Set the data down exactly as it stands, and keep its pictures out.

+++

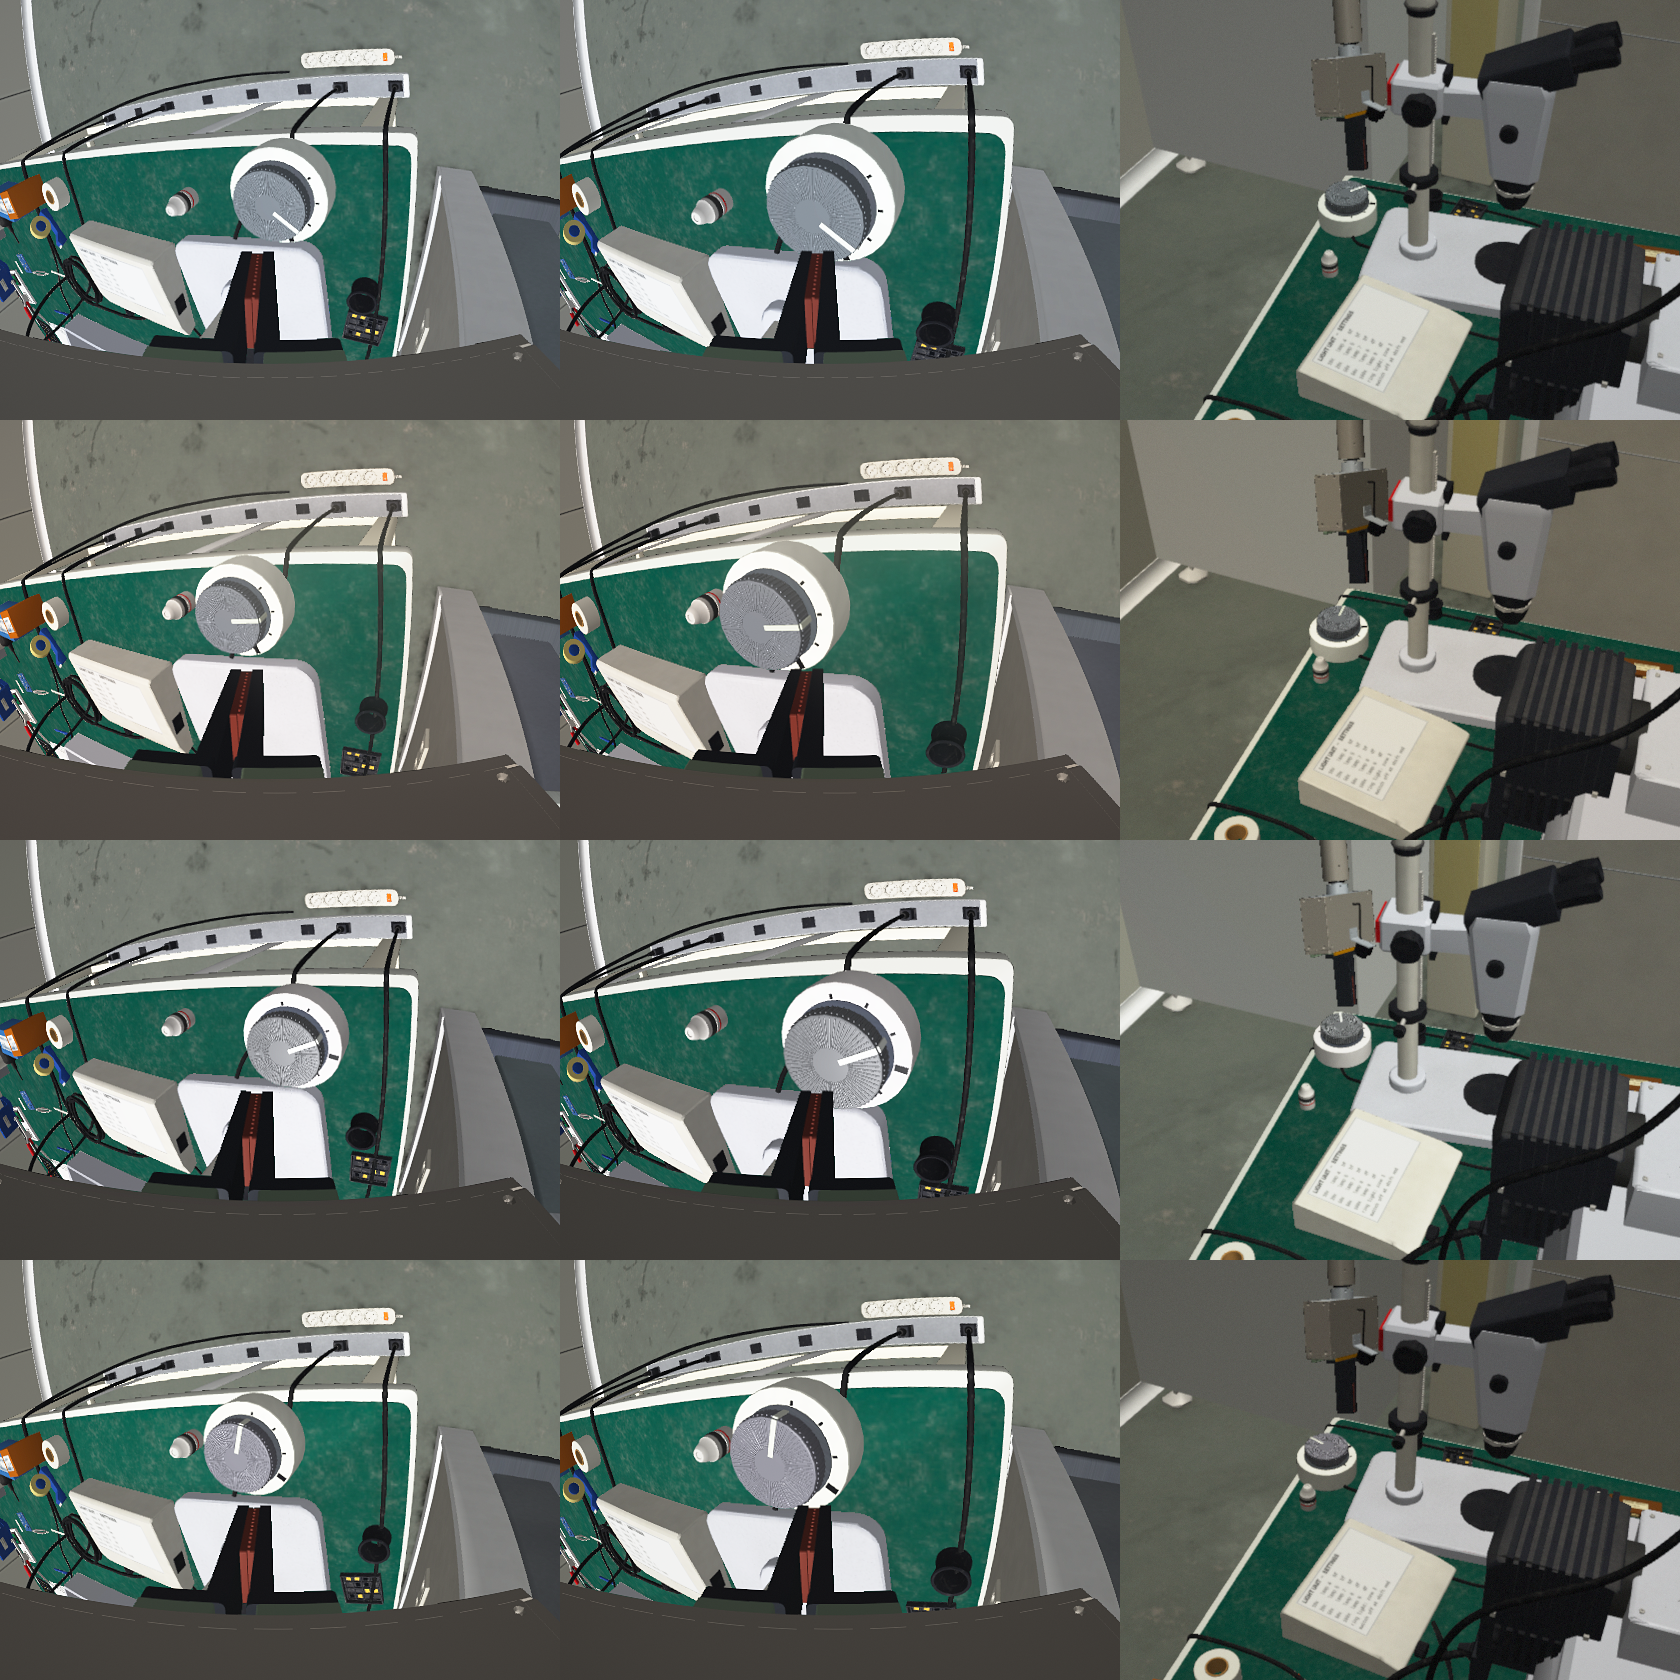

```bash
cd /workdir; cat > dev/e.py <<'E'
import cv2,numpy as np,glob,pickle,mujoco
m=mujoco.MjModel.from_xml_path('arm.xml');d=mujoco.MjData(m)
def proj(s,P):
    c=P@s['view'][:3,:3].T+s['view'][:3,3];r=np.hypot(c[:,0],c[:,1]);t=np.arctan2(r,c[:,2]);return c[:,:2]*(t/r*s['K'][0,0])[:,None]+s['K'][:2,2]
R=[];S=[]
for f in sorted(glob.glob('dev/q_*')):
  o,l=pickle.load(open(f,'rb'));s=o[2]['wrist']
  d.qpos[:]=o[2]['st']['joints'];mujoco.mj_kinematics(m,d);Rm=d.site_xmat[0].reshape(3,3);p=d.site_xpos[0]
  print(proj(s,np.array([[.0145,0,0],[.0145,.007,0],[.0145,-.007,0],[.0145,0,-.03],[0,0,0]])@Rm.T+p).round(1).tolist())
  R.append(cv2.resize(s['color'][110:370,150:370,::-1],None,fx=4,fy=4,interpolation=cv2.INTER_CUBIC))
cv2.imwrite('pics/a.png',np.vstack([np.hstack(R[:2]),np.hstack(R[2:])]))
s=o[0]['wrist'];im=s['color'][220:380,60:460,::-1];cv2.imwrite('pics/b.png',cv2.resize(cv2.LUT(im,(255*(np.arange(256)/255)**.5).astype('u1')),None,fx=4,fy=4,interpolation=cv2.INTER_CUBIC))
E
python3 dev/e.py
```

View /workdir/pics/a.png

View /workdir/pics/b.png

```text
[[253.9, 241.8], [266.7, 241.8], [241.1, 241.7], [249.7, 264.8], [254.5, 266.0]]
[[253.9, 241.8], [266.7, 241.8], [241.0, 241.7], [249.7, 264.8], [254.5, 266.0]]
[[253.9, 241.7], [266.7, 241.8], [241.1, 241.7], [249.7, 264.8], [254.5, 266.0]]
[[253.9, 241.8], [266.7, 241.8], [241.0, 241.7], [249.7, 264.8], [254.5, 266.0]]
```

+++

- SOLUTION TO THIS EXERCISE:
```bash
cd /workdir; cat > dev/e.py <<'E'
import cv2,numpy as np,glob,pickle,mujoco
m=mujoco.MjModel.from_xml_path('arm.xml');d=mujoco.MjData(m)
def proj(s,P):
    c=P@s['view'][:3,:3].T+s['view'][:3,3];r=np.hypot(c[:,0],c[:,1]);t=np.arctan2(r,c[:,2]);return c[:,:2]*(t/r*s['K'][0,0])[:,None]+s['K'][:2,2]
R=[];S=[]
for f in sorted(glob.glob('dev/q_*')):
  o,l=pickle.load(open(f,'rb'));s=o[2]['wrist']
  d.qpos[:]=o[2]['st']['joints'];mujoco.mj_kinematics(m,d);Rm=d.site_xmat[0].reshape(3,3);p=d.site_xpos[0]
  print(proj(s,np.array([[.0145,0,0],[.0145,.007,0],[.0145,-.007,0],[.0145,0,-.03],[0,0,0]])@Rm.T+p).round(1).tolist())
  R.append(cv2.resize(s['color'][110:370,150:370,::-1],None,fx=4,fy=4,interpolation=cv2.INTER_CUBIC))
cv2.imwrite('pics/a.png',np.vstack([np.hstack(R[:2]),np.hstack(R[2:])]))
s=o[0]['wrist'];im=s['color'][220:380,60:460,::-1];cv2.imwrite('pics/b.png',cv2.resize(cv2.LUT(im,(255*(np.arange(256)/255)**.5).astype('u1')),None,fx=4,fy=4,interpolation=cv2.INTER_CUBIC))
E
python3 dev/e.py
```

View /workdir/pics/a.png

View /workdir/pics/b.png

```text
[[253.9, 241.8], [266.7, 241.8], [241.1, 241.7], [249.7, 264.8], [254.5, 266.0]]
[[253.9, 241.8], [266.7, 241.8], [241.0, 241.7], [249.7, 264.8], [254.5, 266.0]]
[[253.9, 241.7], [266.7, 241.8], [241.1, 241.7], [249.7, 264.8], [254.5, 266.0]]
[[253.9, 241.8], [266.7, 241.8], [241.0, 241.7], [249.7, 264.8], [254.5, 266.0]]
```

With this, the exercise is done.